Our buying group looks through hundreds of properties every year and probably acquires three to five. It’s all about making sure the numbers work out. If they do, you can move forward cautiously. Keep calm and carry on – it will be worth more in two years and everything will be okay.

Vancouver has seen dramatic increases in residential rental rates lately. Are you seeing rental increases in commercial real estate too?

Yes, residential rental rates do correlate with commercial rental rates. If an area like North Vancouver is seeing higher rental rates for residents, it’s because more people want to be there.
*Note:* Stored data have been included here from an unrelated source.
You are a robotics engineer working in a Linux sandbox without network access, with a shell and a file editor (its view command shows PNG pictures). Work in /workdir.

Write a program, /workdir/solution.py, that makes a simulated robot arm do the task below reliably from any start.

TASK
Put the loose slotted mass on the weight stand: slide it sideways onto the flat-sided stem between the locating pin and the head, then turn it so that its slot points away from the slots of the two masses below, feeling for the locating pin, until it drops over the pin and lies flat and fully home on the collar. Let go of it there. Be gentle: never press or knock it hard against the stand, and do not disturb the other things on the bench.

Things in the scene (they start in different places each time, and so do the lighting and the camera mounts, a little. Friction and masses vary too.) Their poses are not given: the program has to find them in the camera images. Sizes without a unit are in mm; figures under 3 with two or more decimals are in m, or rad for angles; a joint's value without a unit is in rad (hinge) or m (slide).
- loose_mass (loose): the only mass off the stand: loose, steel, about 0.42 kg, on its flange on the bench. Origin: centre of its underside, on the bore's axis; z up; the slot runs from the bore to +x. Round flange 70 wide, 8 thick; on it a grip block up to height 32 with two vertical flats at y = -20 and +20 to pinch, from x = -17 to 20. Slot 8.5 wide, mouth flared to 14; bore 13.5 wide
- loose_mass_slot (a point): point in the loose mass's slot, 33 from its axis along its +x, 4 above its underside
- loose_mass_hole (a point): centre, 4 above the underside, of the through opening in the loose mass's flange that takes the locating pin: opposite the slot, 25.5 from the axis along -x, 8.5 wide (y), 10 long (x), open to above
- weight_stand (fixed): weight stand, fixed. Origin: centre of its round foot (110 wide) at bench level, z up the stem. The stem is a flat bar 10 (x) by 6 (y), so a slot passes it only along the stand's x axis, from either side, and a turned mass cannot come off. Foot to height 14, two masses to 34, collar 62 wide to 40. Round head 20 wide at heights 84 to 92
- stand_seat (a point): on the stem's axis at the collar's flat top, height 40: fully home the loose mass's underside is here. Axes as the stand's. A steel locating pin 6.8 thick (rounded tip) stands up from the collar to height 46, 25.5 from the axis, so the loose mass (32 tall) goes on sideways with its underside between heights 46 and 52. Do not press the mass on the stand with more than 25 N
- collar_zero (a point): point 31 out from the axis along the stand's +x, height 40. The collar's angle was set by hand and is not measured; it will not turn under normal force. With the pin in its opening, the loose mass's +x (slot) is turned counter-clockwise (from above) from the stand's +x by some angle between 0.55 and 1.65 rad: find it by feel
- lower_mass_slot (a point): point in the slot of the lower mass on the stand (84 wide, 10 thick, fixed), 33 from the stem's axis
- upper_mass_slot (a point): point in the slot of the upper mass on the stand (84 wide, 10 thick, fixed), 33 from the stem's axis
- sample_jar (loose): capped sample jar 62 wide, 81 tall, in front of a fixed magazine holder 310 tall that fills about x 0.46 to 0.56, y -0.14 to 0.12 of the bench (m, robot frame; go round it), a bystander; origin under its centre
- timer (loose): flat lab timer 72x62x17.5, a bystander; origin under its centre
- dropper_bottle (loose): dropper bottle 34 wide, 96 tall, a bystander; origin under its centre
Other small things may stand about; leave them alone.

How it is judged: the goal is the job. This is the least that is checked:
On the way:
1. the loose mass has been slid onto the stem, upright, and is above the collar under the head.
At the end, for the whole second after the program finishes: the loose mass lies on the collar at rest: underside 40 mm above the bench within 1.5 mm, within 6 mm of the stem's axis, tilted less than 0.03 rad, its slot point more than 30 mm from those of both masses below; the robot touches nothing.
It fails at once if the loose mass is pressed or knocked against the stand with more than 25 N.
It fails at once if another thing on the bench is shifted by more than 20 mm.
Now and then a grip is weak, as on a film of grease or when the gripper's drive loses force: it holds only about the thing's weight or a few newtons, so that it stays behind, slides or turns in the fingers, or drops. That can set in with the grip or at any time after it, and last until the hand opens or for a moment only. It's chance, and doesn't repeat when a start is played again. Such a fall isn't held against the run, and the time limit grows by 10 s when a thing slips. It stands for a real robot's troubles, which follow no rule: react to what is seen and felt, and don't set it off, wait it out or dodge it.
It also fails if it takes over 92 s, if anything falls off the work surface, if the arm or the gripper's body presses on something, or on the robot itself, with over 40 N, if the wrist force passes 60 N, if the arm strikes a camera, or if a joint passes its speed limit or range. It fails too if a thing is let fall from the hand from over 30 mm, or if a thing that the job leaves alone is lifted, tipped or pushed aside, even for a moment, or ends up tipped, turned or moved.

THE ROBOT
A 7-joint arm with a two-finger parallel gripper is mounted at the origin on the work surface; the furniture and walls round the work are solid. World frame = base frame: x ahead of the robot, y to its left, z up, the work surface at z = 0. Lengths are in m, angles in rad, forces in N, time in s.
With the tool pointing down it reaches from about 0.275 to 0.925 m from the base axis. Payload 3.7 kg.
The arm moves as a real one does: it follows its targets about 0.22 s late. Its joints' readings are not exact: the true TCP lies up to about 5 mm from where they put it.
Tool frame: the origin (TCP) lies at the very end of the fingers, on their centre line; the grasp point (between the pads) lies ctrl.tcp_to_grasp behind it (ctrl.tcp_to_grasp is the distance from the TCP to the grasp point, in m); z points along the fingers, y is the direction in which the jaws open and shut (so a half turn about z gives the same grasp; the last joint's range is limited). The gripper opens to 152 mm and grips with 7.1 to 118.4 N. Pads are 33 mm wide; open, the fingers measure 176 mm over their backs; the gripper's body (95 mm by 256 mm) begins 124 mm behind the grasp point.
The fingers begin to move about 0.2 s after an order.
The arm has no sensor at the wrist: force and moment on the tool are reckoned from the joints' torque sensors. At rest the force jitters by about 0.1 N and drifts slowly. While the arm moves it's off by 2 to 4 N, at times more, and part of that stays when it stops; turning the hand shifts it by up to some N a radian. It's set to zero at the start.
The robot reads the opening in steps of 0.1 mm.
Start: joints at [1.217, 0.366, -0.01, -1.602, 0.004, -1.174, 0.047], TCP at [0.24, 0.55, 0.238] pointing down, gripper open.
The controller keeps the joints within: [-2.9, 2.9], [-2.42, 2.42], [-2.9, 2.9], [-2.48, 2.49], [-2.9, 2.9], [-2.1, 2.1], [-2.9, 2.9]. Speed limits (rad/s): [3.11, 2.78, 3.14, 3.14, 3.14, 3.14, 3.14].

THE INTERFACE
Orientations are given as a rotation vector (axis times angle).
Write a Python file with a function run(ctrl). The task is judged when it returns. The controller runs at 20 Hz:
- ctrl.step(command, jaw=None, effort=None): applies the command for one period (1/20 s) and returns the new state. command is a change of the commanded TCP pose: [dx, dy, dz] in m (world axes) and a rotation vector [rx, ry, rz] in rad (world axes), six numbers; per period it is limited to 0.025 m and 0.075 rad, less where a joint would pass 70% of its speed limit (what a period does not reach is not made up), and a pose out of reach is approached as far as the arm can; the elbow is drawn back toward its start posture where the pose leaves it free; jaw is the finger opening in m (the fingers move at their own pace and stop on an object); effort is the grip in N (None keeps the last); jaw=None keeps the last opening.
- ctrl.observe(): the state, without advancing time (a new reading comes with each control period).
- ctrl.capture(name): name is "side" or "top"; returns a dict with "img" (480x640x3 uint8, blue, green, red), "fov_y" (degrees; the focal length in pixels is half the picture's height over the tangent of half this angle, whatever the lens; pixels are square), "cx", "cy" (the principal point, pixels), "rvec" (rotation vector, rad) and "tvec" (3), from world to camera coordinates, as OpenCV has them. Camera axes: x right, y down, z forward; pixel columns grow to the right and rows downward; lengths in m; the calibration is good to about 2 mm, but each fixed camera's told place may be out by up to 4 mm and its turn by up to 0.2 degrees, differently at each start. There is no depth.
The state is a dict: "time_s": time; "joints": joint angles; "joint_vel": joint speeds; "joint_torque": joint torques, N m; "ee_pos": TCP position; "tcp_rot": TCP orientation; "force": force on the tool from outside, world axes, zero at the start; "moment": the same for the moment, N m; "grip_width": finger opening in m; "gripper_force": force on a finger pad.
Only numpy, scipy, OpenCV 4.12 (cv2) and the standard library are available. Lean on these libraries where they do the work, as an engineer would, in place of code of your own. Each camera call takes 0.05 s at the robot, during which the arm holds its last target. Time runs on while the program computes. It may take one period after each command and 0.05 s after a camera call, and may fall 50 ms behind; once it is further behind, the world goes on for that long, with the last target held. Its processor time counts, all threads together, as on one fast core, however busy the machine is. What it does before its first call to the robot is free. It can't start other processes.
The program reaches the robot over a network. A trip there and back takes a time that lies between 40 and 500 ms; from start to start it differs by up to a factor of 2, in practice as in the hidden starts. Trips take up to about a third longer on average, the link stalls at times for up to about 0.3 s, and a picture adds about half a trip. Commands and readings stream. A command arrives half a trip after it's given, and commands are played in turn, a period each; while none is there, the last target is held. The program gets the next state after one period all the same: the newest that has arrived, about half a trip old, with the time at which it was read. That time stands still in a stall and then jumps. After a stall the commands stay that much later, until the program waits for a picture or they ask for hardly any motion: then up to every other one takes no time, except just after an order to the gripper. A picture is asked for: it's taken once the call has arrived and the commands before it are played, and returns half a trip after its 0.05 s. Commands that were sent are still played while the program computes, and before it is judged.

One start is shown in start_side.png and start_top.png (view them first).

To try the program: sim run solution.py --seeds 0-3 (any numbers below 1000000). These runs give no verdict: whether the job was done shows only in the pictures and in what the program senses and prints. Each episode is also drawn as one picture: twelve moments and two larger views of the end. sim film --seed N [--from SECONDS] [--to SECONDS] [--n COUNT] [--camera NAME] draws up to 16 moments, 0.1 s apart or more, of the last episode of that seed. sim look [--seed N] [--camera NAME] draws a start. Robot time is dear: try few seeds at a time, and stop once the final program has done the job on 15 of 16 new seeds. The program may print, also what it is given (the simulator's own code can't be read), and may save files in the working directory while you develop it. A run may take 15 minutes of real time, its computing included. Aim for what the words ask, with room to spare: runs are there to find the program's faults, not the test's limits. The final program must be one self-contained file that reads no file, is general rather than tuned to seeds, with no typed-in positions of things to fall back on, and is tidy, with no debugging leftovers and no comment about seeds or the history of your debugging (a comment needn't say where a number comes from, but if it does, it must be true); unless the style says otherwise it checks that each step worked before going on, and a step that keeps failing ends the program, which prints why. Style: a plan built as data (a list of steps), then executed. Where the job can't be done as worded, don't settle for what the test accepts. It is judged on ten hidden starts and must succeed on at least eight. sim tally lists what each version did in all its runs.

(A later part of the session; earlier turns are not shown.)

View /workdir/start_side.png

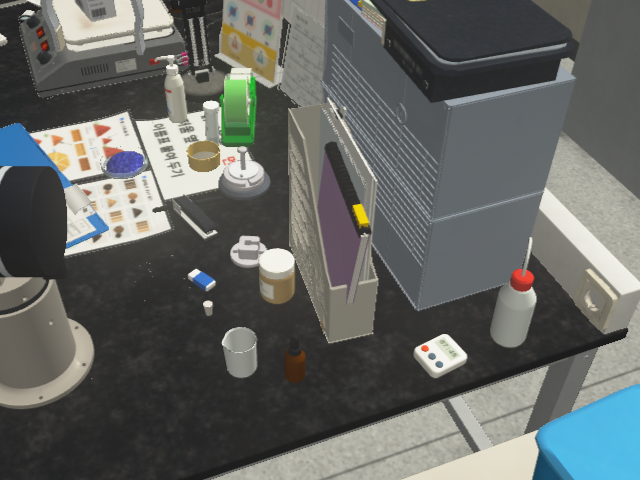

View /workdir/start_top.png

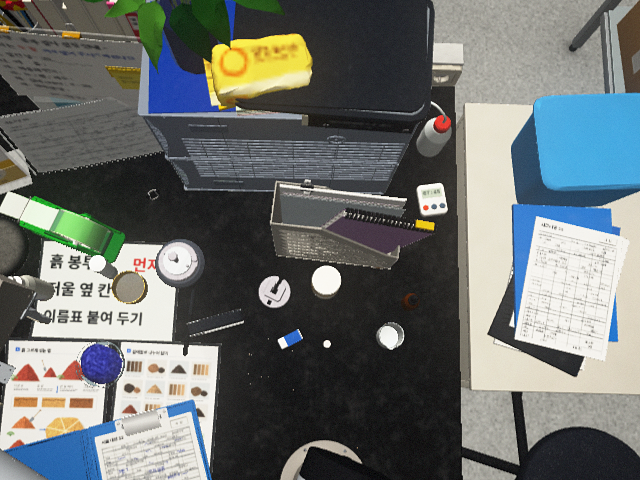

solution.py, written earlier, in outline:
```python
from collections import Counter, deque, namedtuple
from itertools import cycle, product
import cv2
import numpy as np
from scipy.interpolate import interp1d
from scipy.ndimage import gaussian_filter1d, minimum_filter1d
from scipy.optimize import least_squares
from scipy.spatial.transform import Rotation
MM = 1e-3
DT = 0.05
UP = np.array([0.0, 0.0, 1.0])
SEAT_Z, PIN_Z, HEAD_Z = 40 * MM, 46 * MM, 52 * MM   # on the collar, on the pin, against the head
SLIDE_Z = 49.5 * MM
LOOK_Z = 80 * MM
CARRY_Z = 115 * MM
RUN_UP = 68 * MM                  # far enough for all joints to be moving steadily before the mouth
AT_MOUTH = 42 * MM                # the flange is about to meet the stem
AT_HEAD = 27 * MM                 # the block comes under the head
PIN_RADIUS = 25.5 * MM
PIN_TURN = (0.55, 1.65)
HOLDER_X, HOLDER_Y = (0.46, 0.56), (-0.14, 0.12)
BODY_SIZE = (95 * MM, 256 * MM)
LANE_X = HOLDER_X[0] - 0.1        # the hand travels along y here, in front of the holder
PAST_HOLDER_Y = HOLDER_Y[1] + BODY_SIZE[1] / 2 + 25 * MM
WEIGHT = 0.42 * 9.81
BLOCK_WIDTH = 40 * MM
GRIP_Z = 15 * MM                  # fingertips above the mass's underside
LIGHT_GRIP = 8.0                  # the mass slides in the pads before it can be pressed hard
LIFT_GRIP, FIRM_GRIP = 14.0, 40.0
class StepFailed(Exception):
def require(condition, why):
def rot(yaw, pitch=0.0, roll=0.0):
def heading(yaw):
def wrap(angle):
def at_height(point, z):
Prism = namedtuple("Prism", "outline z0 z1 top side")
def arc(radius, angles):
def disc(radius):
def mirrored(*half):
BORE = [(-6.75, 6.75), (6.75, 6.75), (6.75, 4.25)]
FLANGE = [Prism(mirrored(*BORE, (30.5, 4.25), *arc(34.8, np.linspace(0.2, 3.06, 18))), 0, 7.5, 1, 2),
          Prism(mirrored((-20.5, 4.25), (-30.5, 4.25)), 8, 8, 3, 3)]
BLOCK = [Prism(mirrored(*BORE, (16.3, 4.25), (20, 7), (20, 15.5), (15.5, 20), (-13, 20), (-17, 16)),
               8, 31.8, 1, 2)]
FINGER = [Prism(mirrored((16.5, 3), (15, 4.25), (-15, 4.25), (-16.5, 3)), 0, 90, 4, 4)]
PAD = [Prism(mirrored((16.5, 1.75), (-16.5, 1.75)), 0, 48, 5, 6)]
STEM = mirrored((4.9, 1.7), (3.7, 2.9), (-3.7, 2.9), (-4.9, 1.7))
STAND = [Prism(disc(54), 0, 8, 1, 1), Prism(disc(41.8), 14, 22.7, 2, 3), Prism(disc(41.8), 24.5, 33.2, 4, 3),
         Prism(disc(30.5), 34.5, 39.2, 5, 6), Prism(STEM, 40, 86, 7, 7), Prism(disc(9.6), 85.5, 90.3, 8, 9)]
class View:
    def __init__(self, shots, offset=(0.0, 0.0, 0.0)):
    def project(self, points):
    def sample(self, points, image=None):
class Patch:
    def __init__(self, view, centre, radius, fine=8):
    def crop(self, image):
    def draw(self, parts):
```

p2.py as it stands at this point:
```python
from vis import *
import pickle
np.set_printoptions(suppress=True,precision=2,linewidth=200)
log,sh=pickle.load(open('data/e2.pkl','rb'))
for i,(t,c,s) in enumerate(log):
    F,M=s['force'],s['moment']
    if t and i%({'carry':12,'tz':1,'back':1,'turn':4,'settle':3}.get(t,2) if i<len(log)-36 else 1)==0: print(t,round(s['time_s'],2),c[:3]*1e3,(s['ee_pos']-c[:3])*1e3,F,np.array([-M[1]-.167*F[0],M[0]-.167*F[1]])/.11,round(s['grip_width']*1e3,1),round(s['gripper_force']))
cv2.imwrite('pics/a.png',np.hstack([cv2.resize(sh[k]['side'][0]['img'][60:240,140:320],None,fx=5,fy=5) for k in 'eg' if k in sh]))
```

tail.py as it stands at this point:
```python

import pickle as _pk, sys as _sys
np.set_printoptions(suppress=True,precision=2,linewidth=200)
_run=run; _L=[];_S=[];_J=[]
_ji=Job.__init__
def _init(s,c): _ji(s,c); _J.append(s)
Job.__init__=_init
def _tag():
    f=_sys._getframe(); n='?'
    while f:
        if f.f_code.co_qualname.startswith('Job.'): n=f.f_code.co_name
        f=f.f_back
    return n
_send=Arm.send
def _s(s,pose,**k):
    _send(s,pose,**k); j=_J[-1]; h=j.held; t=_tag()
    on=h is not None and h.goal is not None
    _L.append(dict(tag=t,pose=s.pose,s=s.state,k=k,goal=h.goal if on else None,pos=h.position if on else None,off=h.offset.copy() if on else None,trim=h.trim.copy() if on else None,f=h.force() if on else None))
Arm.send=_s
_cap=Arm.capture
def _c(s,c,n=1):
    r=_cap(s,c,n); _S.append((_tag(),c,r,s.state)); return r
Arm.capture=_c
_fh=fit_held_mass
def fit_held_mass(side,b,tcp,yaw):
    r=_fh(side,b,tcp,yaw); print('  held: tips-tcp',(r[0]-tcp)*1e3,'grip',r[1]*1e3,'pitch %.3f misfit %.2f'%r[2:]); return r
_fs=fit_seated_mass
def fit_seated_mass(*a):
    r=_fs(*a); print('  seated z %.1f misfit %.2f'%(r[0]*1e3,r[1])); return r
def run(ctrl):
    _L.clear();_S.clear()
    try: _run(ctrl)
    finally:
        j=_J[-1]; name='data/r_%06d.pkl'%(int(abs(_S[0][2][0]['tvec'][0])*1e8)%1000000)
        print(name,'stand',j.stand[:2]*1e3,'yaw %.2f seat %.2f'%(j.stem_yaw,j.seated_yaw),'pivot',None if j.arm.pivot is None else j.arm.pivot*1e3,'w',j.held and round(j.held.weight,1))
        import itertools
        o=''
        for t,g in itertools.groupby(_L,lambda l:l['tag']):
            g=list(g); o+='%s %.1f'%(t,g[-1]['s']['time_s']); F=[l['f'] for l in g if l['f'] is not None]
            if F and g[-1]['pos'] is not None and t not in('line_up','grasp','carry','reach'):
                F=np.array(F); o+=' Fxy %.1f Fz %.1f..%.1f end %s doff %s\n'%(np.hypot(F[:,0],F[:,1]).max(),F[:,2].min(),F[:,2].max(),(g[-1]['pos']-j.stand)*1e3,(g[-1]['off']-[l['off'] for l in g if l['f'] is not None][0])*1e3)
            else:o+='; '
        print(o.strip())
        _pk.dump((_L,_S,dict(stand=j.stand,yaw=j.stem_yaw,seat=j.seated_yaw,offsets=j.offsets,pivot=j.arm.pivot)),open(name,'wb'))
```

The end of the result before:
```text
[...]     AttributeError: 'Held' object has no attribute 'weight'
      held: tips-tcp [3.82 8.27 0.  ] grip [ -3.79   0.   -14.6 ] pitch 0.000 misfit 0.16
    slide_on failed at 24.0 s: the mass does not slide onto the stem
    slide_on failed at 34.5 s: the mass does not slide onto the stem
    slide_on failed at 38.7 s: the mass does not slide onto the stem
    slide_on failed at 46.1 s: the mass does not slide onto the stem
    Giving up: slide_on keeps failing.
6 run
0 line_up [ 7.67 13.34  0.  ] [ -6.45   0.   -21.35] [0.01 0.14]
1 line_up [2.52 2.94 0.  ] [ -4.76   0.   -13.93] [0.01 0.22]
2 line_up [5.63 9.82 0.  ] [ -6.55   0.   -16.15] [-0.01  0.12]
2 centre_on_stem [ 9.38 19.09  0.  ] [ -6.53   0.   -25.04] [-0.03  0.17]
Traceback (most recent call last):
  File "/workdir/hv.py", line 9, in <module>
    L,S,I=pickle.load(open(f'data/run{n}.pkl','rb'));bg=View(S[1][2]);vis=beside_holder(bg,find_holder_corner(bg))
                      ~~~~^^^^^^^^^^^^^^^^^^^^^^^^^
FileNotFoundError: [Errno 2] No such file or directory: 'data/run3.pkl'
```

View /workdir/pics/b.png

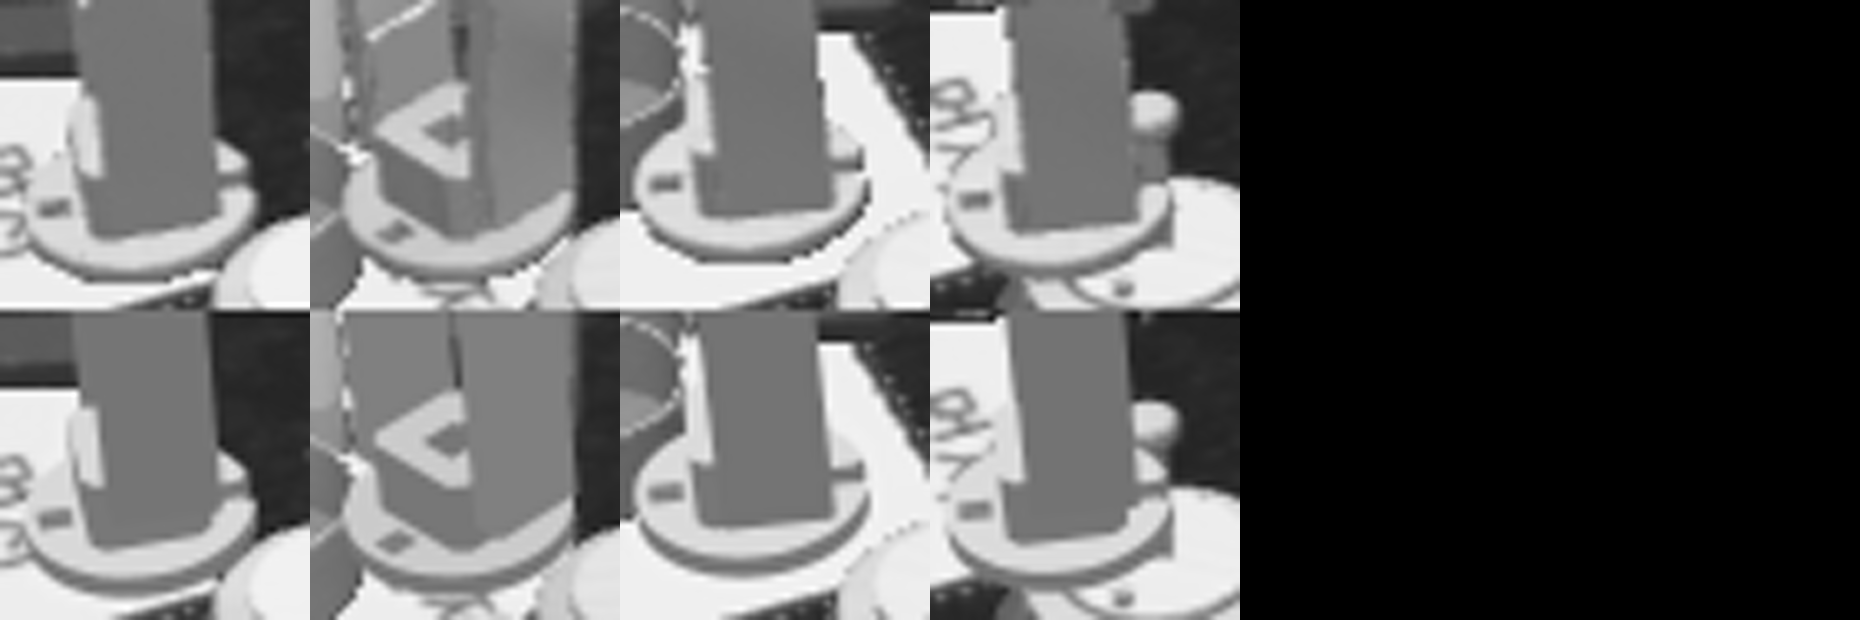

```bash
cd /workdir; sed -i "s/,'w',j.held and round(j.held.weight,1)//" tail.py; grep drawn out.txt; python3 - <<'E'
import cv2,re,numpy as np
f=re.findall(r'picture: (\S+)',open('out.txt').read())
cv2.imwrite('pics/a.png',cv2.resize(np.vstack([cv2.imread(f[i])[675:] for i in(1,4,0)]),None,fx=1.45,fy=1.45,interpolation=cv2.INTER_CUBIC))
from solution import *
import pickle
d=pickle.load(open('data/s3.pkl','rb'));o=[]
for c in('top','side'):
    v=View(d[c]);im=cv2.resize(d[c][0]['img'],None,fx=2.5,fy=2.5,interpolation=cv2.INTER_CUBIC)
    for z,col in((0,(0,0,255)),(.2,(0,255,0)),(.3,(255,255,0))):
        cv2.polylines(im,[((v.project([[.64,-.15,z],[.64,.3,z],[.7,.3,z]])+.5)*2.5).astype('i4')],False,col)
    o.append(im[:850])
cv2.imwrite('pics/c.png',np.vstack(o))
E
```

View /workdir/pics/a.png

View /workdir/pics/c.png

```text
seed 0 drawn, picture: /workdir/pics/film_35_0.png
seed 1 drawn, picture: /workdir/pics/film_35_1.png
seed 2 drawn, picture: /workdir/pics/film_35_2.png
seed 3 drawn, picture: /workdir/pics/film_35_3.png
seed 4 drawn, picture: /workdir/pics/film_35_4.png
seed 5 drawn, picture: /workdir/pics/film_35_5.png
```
And the more people that show up, the more retail, office and other commercial space you need. Retailers want to be where the people are and are willing to pay more to be there. 

However, there’s not a metric that precisely ties residential rental rates to commercial rental rates; a $100 increase in residential rent doesn’t equal an exact number on the commercial side. It’s all about supply and demand.

How does inflation impact commercial real estate lease rates?
Commercial lease rates typically do not fluctuate much with inflation only because they’re usually on 3-10 year terms. But if the economy really hits a slump, some retail tenants may not survive and vacancy rates will go up. A big spike in vacancy rates can affect lease rates. 

What advice do you have for someone looking to invest in commercial real estate?

Try to buy properties with strong cash flow on current income in emerging markets. That might be places like Kamloops, Nanaimo and Kelowna. Kelowna may have some challenges because of the cost of building and lease rates. There has to be a strata component to make those projects work. 

If you buy smart and understand what’s coming online in future years, as well as have an understanding of the metrics of the market, you can get a great deal.